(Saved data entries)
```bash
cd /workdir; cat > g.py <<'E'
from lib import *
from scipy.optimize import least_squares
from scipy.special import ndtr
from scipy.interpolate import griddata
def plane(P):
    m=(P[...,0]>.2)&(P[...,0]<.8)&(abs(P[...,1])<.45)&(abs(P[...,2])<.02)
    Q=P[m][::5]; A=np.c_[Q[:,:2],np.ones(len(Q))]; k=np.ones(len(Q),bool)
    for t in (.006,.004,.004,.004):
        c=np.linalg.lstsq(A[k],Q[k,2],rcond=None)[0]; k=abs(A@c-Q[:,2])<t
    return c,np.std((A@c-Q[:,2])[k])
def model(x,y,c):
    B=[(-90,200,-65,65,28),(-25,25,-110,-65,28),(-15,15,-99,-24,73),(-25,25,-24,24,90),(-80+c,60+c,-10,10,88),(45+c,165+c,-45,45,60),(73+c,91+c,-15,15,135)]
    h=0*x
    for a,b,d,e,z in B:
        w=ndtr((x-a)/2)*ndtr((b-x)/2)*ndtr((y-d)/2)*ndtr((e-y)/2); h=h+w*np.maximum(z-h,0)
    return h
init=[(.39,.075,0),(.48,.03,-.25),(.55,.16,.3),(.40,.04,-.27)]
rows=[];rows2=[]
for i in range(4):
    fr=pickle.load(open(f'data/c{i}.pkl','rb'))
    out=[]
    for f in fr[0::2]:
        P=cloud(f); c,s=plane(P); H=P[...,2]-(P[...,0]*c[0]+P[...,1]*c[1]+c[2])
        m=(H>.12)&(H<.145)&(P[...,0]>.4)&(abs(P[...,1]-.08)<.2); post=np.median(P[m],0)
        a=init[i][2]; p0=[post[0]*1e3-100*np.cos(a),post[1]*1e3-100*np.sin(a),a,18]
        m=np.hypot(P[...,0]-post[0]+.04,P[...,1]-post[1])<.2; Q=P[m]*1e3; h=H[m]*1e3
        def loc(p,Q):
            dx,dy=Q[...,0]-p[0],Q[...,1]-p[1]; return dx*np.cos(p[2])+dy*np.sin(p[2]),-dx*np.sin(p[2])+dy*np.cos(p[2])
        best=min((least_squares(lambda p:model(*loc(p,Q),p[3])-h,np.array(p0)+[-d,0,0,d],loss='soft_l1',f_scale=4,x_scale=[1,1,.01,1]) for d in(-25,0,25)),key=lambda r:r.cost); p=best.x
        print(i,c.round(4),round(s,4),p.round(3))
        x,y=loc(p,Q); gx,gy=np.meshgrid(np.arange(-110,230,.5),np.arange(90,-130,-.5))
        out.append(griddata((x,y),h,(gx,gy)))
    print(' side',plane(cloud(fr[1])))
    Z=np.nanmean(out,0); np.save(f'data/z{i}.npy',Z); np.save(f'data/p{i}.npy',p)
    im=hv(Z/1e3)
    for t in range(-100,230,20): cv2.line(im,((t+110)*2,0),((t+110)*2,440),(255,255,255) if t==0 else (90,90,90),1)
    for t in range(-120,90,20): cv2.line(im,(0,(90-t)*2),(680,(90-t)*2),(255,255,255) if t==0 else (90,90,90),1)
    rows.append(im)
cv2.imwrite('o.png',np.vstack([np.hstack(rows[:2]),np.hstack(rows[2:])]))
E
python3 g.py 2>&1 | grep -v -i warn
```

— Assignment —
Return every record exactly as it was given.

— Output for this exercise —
```bash
cd /workdir; cat > g.py <<'E'
from lib import *
from scipy.optimize import least_squares
from scipy.special import ndtr
from scipy.interpolate import griddata
def plane(P):
    m=(P[...,0]>.2)&(P[...,0]<.8)&(abs(P[...,1])<.45)&(abs(P[...,2])<.02)
    Q=P[m][::5]; A=np.c_[Q[:,:2],np.ones(len(Q))]; k=np.ones(len(Q),bool)
    for t in (.006,.004,.004,.004):
        c=np.linalg.lstsq(A[k],Q[k,2],rcond=None)[0]; k=abs(A@c-Q[:,2])<t
    return c,np.std((A@c-Q[:,2])[k])
def model(x,y,c):
    B=[(-90,200,-65,65,28),(-25,25,-110,-65,28),(-15,15,-99,-24,73),(-25,25,-24,24,90),(-80+c,60+c,-10,10,88),(45+c,165+c,-45,45,60),(73+c,91+c,-15,15,135)]
    h=0*x
    for a,b,d,e,z in B:
        w=ndtr((x-a)/2)*ndtr((b-x)/2)*ndtr((y-d)/2)*ndtr((e-y)/2); h=h+w*np.maximum(z-h,0)
    return h
init=[(.39,.075,0),(.48,.03,-.25),(.55,.16,.3),(.40,.04,-.27)]
rows=[];rows2=[]
for i in range(4):
    fr=pickle.load(open(f'data/c{i}.pkl','rb'))
    out=[]
    for f in fr[0::2]:
        P=cloud(f); c,s=plane(P); H=P[...,2]-(P[...,0]*c[0]+P[...,1]*c[1]+c[2])
        m=(H>.12)&(H<.145)&(P[...,0]>.4)&(abs(P[...,1]-.08)<.2); post=np.median(P[m],0)
        a=init[i][2]; p0=[post[0]*1e3-100*np.cos(a),post[1]*1e3-100*np.sin(a),a,18]
        m=np.hypot(P[...,0]-post[0]+.04,P[...,1]-post[1])<.2; Q=P[m]*1e3; h=H[m]*1e3
        def loc(p,Q):
            dx,dy=Q[...,0]-p[0],Q[...,1]-p[1]; return dx*np.cos(p[2])+dy*np.sin(p[2]),-dx*np.sin(p[2])+dy*np.cos(p[2])
        best=min((least_squares(lambda p:model(*loc(p,Q),p[3])-h,np.array(p0)+[-d,0,0,d],loss='soft_l1',f_scale=4,x_scale=[1,1,.01,1]) for d in(-25,0,25)),key=lambda r:r.cost); p=best.x
        print(i,c.round(4),round(s,4),p.round(3))
        x,y=loc(p,Q); gx,gy=np.meshgrid(np.arange(-110,230,.5),np.arange(90,-130,-.5))
        out.append(griddata((x,y),h,(gx,gy)))
    print(' side',plane(cloud(fr[1])))
    Z=np.nanmean(out,0); np.save(f'data/z{i}.npy',Z); np.save(f'data/p{i}.npy',p)
    im=hv(Z/1e3)
    for t in range(-100,230,20): cv2.line(im,((t+110)*2,0),((t+110)*2,440),(255,255,255) if t==0 else (90,90,90),1)
    for t in range(-120,90,20): cv2.line(im,(0,(90-t)*2),(680,(90-t)*2),(255,255,255) if t==0 else (90,90,90),1)
    rows.append(im)
cv2.imwrite('o.png',np.vstack([np.hstack(rows[:2]),np.hstack(rows[2:])]))
E
python3 g.py 2>&1 | grep -v -i warn
```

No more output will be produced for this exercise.